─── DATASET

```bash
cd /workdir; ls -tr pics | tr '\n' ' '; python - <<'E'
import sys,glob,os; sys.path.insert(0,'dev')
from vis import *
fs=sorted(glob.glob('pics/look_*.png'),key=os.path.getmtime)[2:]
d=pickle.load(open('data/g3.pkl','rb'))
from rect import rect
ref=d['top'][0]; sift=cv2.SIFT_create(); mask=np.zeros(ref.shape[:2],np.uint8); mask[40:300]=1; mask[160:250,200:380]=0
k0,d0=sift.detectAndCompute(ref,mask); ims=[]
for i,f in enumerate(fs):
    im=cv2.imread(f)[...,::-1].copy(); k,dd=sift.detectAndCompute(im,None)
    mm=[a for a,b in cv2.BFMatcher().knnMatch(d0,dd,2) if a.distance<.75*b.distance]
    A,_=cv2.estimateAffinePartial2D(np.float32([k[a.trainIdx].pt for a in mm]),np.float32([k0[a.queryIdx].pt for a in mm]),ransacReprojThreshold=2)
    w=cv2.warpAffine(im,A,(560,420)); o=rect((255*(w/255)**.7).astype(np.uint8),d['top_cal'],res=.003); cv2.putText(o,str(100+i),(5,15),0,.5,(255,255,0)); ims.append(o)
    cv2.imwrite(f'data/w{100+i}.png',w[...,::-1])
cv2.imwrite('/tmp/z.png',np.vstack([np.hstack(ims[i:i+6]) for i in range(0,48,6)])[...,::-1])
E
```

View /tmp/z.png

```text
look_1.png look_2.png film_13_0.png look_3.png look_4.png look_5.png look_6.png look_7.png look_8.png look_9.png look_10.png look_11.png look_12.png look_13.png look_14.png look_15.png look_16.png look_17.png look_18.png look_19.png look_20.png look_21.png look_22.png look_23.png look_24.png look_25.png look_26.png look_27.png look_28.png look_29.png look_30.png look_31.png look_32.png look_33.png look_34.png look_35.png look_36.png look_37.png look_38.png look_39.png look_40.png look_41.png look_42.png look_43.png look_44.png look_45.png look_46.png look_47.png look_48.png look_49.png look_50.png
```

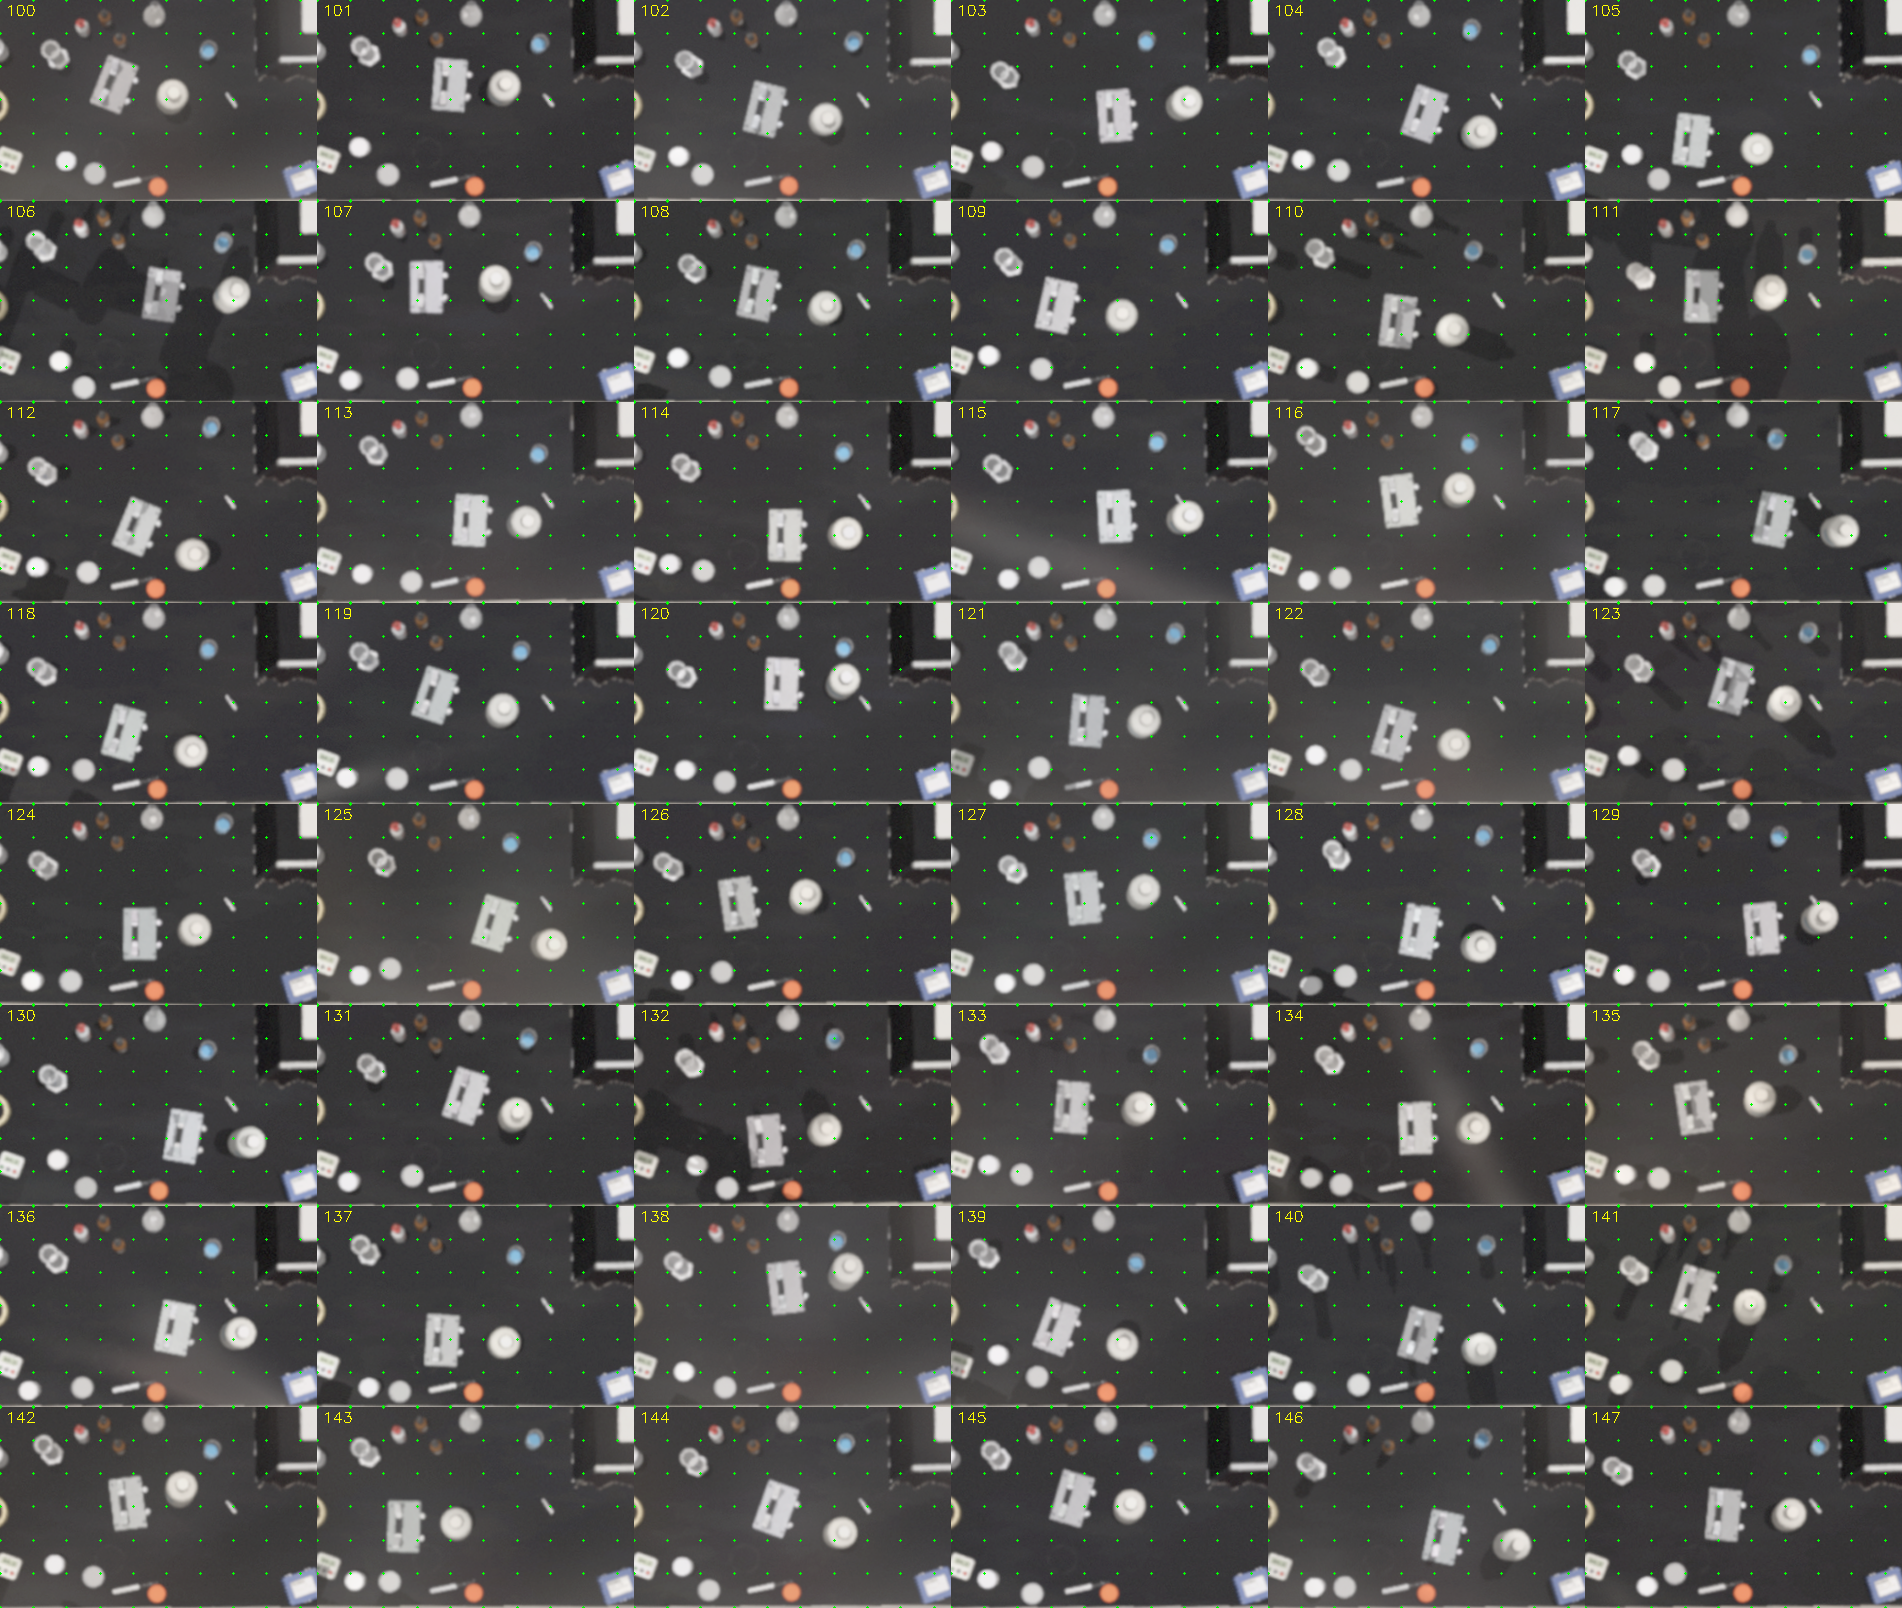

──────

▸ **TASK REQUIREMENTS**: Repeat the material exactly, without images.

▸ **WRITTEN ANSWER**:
```bash
cd /workdir; ls -tr pics | tr '\n' ' '; python - <<'E'
import sys,glob,os; sys.path.insert(0,'dev')
from vis import *
fs=sorted(glob.glob('pics/look_*.png'),key=os.path.getmtime)[2:]
d=pickle.load(open('data/g3.pkl','rb'))
from rect import rect
ref=d['top'][0]; sift=cv2.SIFT_create(); mask=np.zeros(ref.shape[:2],np.uint8); mask[40:300]=1; mask[160:250,200:380]=0
k0,d0=sift.detectAndCompute(ref,mask); ims=[]
for i,f in enumerate(fs):
    im=cv2.imread(f)[...,::-1].copy(); k,dd=sift.detectAndCompute(im,None)
    mm=[a for a,b in cv2.BFMatcher().knnMatch(d0,dd,2) if a.distance<.75*b.distance]
    A,_=cv2.estimateAffinePartial2D(np.float32([k[a.trainIdx].pt for a in mm]),np.float32([k0[a.queryIdx].pt for a in mm]),ransacReprojThreshold=2)
    w=cv2.warpAffine(im,A,(560,420)); o=rect((255*(w/255)**.7).astype(np.uint8),d['top_cal'],res=.003); cv2.putText(o,str(100+i),(5,15),0,.5,(255,255,0)); ims.append(o)
    cv2.imwrite(f'data/w{100+i}.png',w[...,::-1])
cv2.imwrite('/tmp/z.png',np.vstack([np.hstack(ims[i:i+6]) for i in range(0,48,6)])[...,::-1])
E
```

View /tmp/z.png

```text
look_1.png look_2.png film_13_0.png look_3.png look_4.png look_5.png look_6.png look_7.png look_8.png look_9.png look_10.png look_11.png look_12.png look_13.png look_14.png look_15.png look_16.png look_17.png look_18.png look_19.png look_20.png look_21.png look_22.png look_23.png look_24.png look_25.png look_26.png look_27.png look_28.png look_29.png look_30.png look_31.png look_32.png look_33.png look_34.png look_35.png look_36.png look_37.png look_38.png look_39.png look_40.png look_41.png look_42.png look_43.png look_44.png look_45.png look_46.png look_47.png look_48.png look_49.png look_50.png
```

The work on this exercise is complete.